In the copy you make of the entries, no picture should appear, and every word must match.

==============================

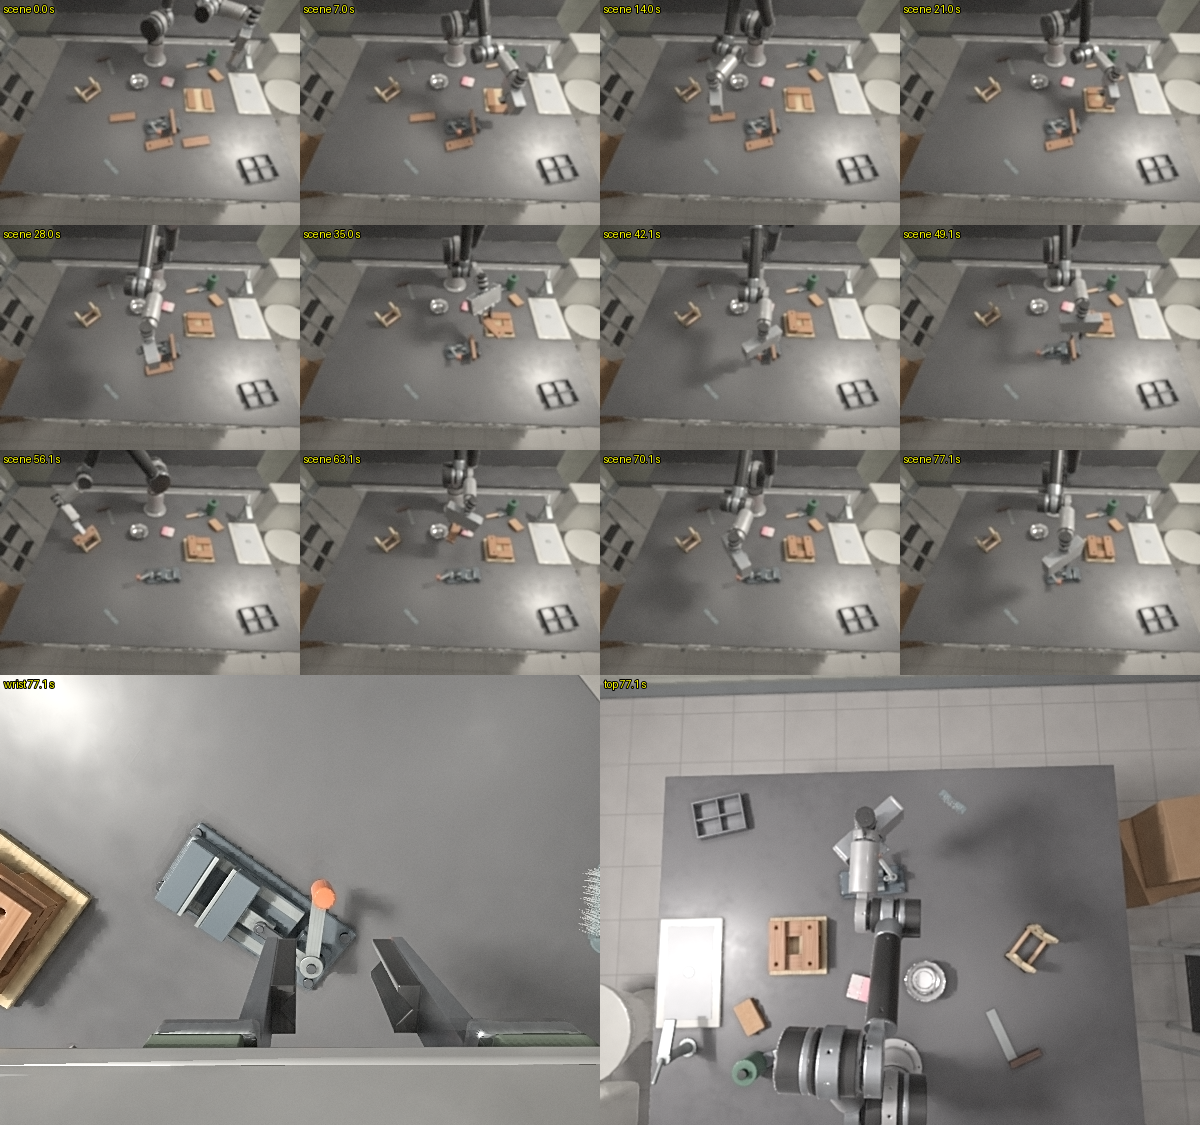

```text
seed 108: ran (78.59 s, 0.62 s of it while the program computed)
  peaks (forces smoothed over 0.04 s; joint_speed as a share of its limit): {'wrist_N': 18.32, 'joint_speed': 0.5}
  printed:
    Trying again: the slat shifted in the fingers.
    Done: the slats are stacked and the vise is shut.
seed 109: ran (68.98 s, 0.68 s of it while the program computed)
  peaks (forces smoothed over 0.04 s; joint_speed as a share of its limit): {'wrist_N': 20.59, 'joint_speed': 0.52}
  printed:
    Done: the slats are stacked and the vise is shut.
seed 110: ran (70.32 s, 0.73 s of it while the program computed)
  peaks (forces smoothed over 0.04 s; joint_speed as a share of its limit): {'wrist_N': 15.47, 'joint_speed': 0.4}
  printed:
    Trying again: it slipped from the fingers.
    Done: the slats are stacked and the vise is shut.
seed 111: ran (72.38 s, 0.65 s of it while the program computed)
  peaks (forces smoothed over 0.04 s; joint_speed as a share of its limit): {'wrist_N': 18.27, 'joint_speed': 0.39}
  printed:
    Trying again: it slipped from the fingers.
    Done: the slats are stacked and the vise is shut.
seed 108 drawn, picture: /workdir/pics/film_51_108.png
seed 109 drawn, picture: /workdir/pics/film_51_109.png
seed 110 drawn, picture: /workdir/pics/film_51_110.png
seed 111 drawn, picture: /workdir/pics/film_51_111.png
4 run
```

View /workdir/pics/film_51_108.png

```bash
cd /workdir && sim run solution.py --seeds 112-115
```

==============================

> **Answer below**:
```text
seed 108: ran (78.59 s, 0.62 s of it while the program computed)
  peaks (forces smoothed over 0.04 s; joint_speed as a share of its limit): {'wrist_N': 18.32, 'joint_speed': 0.5}
  printed:
    Trying again: the slat shifted in the fingers.
    Done: the slats are stacked and the vise is shut.
seed 109: ran (68.98 s, 0.68 s of it while the program computed)
  peaks (forces smoothed over 0.04 s; joint_speed as a share of its limit): {'wrist_N': 20.59, 'joint_speed': 0.52}
  printed:
    Done: the slats are stacked and the vise is shut.
seed 110: ran (70.32 s, 0.73 s of it while the program computed)
  peaks (forces smoothed over 0.04 s; joint_speed as a share of its limit): {'wrist_N': 15.47, 'joint_speed': 0.4}
  printed:
    Trying again: it slipped from the fingers.
    Done: the slats are stacked and the vise is shut.
seed 111: ran (72.38 s, 0.65 s of it while the program computed)
  peaks (forces smoothed over 0.04 s; joint_speed as a share of its limit): {'wrist_N': 18.27, 'joint_speed': 0.39}
  printed:
    Trying again: it slipped from the fingers.
    Done: the slats are stacked and the vise is shut.
seed 108 drawn, picture: /workdir/pics/film_51_108.png
seed 109 drawn, picture: /workdir/pics/film_51_109.png
seed 110 drawn, picture: /workdir/pics/film_51_110.png
seed 111 drawn, picture: /workdir/pics/film_51_111.png
4 run
```

View /workdir/pics/film_51_108.png

```bash
cd /workdir && sim run solution.py --seeds 112-115
```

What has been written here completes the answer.